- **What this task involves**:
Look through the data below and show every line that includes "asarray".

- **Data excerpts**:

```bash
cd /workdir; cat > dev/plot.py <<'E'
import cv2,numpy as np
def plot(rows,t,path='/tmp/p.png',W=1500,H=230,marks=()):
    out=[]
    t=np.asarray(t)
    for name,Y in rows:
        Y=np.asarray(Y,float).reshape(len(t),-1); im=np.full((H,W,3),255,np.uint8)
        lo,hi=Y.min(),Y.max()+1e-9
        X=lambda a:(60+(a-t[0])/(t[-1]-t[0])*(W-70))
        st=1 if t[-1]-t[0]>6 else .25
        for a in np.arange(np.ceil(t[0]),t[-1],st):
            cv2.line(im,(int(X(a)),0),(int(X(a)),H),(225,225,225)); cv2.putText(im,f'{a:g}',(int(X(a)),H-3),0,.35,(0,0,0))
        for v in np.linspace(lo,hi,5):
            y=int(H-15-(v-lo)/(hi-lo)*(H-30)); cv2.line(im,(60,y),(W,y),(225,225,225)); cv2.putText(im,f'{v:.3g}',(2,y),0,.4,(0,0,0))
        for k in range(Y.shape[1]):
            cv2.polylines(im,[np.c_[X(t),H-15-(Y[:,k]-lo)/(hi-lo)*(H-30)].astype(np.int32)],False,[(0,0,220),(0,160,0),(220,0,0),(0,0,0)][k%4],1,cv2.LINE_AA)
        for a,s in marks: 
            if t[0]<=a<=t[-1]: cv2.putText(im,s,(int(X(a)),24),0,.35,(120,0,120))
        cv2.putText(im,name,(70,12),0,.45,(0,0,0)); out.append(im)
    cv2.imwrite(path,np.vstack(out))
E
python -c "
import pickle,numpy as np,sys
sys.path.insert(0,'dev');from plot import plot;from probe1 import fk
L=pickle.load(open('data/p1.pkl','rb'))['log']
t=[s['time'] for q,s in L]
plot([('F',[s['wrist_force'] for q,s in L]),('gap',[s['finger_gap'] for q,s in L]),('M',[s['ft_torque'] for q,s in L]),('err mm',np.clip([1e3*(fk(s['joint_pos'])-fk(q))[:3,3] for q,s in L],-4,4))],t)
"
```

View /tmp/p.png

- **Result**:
    t=np.asarray(t)
        Y=np.asarray(Y,float).reshape(len(t),-1); im=np.full((H,W,3),255,np.uint8)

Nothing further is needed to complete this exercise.